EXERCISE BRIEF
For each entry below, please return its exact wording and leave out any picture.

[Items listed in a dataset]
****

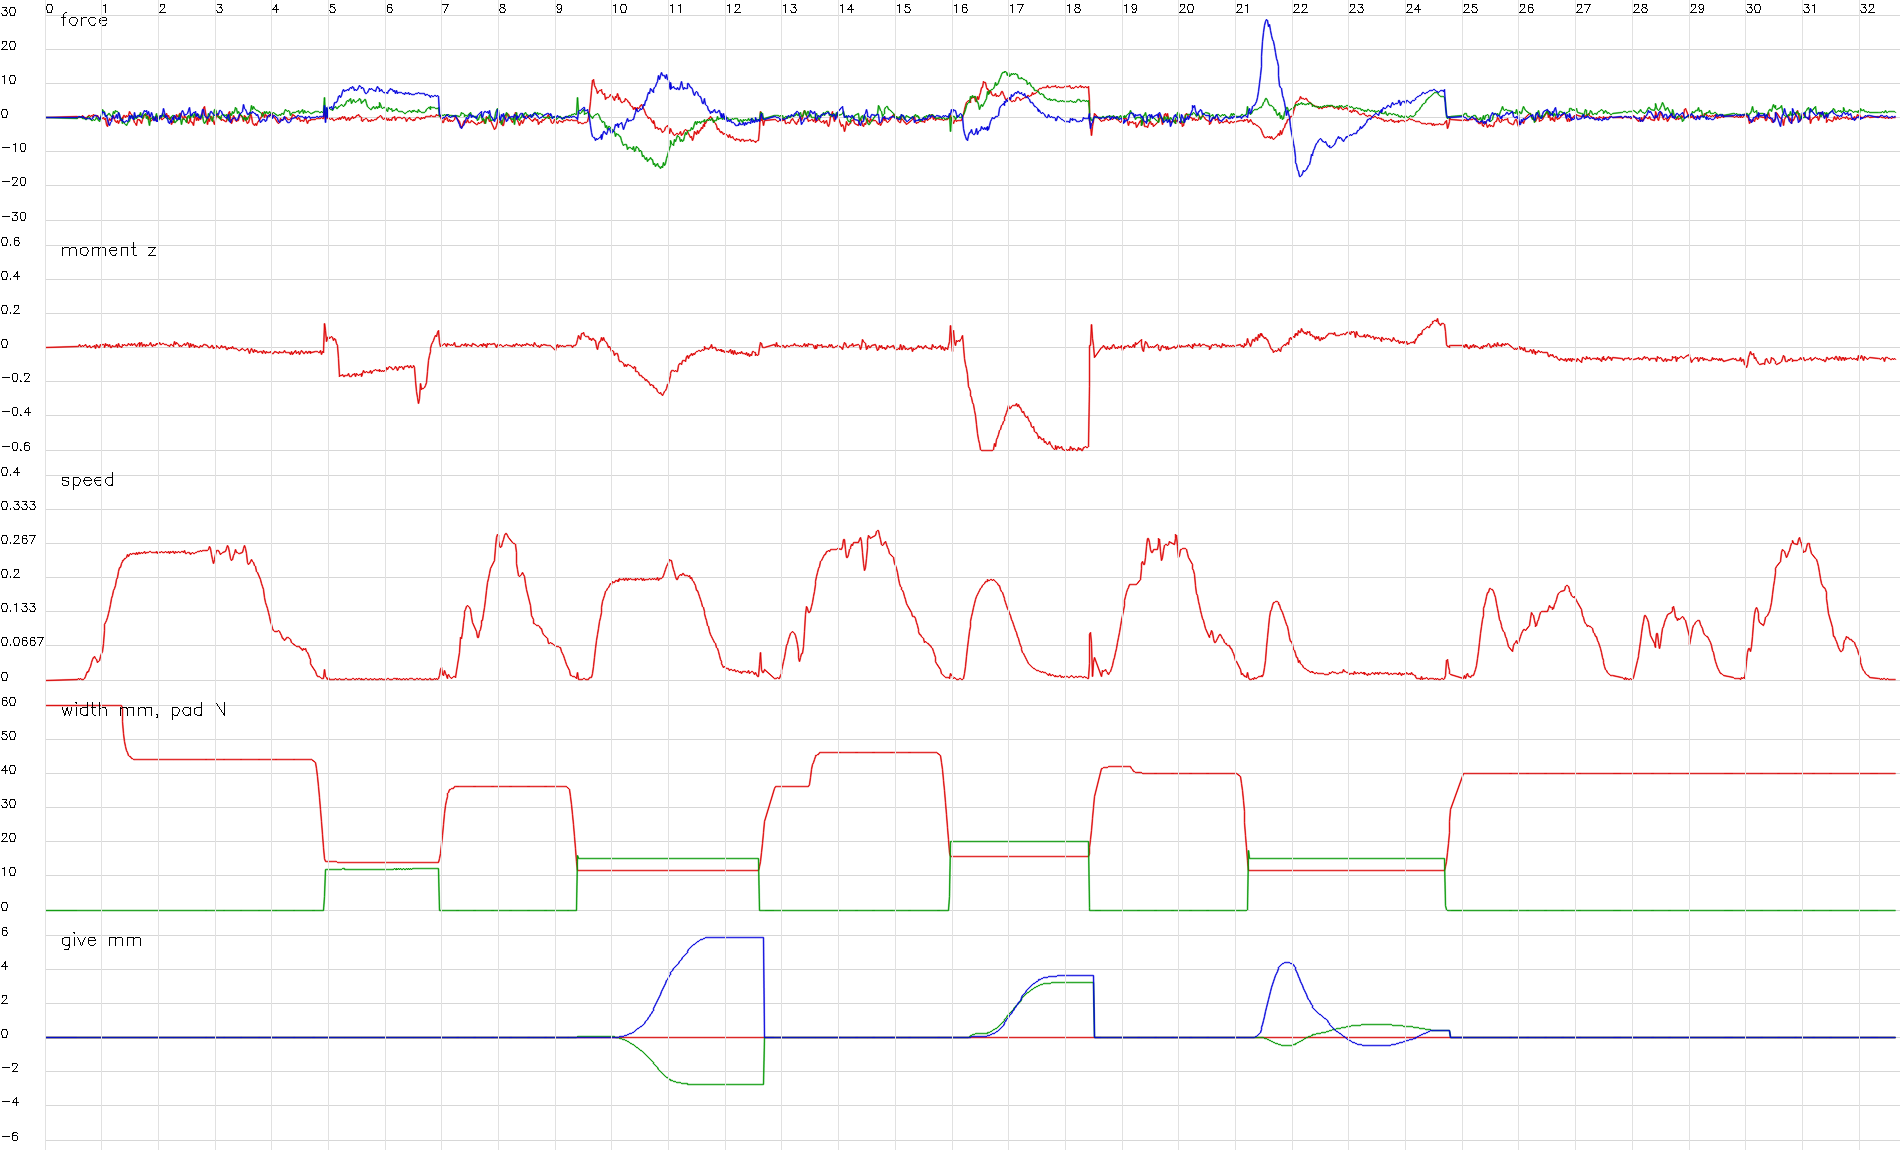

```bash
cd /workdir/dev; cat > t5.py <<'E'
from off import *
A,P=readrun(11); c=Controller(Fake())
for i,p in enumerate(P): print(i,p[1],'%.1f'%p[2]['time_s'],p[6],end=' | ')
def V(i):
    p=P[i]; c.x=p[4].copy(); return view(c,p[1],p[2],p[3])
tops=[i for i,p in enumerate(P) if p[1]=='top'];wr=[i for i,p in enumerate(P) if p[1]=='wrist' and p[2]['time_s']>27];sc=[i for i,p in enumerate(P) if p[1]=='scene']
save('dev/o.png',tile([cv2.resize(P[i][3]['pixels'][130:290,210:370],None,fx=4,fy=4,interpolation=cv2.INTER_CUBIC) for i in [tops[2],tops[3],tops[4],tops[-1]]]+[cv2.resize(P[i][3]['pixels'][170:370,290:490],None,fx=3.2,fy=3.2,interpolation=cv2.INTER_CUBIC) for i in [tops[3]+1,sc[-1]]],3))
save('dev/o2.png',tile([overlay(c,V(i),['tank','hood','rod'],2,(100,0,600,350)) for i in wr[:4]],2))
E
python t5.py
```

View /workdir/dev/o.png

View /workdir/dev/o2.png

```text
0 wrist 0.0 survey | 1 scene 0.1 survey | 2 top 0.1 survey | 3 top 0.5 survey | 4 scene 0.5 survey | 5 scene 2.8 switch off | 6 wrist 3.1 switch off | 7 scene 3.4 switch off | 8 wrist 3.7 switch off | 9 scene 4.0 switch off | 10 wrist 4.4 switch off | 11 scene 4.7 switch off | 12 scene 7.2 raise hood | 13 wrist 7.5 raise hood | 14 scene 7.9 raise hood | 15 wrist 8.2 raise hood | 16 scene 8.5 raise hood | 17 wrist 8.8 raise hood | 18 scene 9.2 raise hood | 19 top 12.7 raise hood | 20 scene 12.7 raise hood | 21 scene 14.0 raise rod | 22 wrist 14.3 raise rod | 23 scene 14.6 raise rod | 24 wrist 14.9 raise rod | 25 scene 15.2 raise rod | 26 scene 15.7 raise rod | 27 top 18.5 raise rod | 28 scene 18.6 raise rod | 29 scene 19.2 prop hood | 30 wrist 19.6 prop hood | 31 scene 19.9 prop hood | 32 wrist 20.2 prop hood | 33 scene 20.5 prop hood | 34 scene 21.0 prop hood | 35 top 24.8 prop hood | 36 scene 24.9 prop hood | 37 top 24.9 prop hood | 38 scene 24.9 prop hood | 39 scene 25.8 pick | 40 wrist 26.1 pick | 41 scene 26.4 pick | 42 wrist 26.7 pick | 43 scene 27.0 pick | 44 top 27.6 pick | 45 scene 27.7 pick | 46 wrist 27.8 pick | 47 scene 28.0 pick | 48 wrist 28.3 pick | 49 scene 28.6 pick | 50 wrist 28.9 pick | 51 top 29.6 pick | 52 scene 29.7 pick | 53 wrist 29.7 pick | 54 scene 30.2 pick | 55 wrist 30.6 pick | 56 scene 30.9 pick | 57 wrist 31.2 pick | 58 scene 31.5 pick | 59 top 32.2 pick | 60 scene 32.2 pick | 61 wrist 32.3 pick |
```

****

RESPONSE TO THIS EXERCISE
```bash
cd /workdir/dev; cat > t5.py <<'E'
from off import *
A,P=readrun(11); c=Controller(Fake())
for i,p in enumerate(P): print(i,p[1],'%.1f'%p[2]['time_s'],p[6],end=' | ')
def V(i):
    p=P[i]; c.x=p[4].copy(); return view(c,p[1],p[2],p[3])
tops=[i for i,p in enumerate(P) if p[1]=='top'];wr=[i for i,p in enumerate(P) if p[1]=='wrist' and p[2]['time_s']>27];sc=[i for i,p in enumerate(P) if p[1]=='scene']
save('dev/o.png',tile([cv2.resize(P[i][3]['pixels'][130:290,210:370],None,fx=4,fy=4,interpolation=cv2.INTER_CUBIC) for i in [tops[2],tops[3],tops[4],tops[-1]]]+[cv2.resize(P[i][3]['pixels'][170:370,290:490],None,fx=3.2,fy=3.2,interpolation=cv2.INTER_CUBIC) for i in [tops[3]+1,sc[-1]]],3))
save('dev/o2.png',tile([overlay(c,V(i),['tank','hood','rod'],2,(100,0,600,350)) for i in wr[:4]],2))
E
python t5.py
```

View /workdir/dev/o.png

View /workdir/dev/o2.png

```text
0 wrist 0.0 survey | 1 scene 0.1 survey | 2 top 0.1 survey | 3 top 0.5 survey | 4 scene 0.5 survey | 5 scene 2.8 switch off | 6 wrist 3.1 switch off | 7 scene 3.4 switch off | 8 wrist 3.7 switch off | 9 scene 4.0 switch off | 10 wrist 4.4 switch off | 11 scene 4.7 switch off | 12 scene 7.2 raise hood | 13 wrist 7.5 raise hood | 14 scene 7.9 raise hood | 15 wrist 8.2 raise hood | 16 scene 8.5 raise hood | 17 wrist 8.8 raise hood | 18 scene 9.2 raise hood | 19 top 12.7 raise hood | 20 scene 12.7 raise hood | 21 scene 14.0 raise rod | 22 wrist 14.3 raise rod | 23 scene 14.6 raise rod | 24 wrist 14.9 raise rod | 25 scene 15.2 raise rod | 26 scene 15.7 raise rod | 27 top 18.5 raise rod | 28 scene 18.6 raise rod | 29 scene 19.2 prop hood | 30 wrist 19.6 prop hood | 31 scene 19.9 prop hood | 32 wrist 20.2 prop hood | 33 scene 20.5 prop hood | 34 scene 21.0 prop hood | 35 top 24.8 prop hood | 36 scene 24.9 prop hood | 37 top 24.9 prop hood | 38 scene 24.9 prop hood | 39 scene 25.8 pick | 40 wrist 26.1 pick | 41 scene 26.4 pick | 42 wrist 26.7 pick | 43 scene 27.0 pick | 44 top 27.6 pick | 45 scene 27.7 pick | 46 wrist 27.8 pick | 47 scene 28.0 pick | 48 wrist 28.3 pick | 49 scene 28.6 pick | 50 wrist 28.9 pick | 51 top 29.6 pick | 52 scene 29.7 pick | 53 wrist 29.7 pick | 54 scene 30.2 pick | 55 wrist 30.6 pick | 56 scene 30.9 pick | 57 wrist 31.2 pick | 58 scene 31.5 pick | 59 top 32.2 pick | 60 scene 32.2 pick | 61 wrist 32.3 pick |
```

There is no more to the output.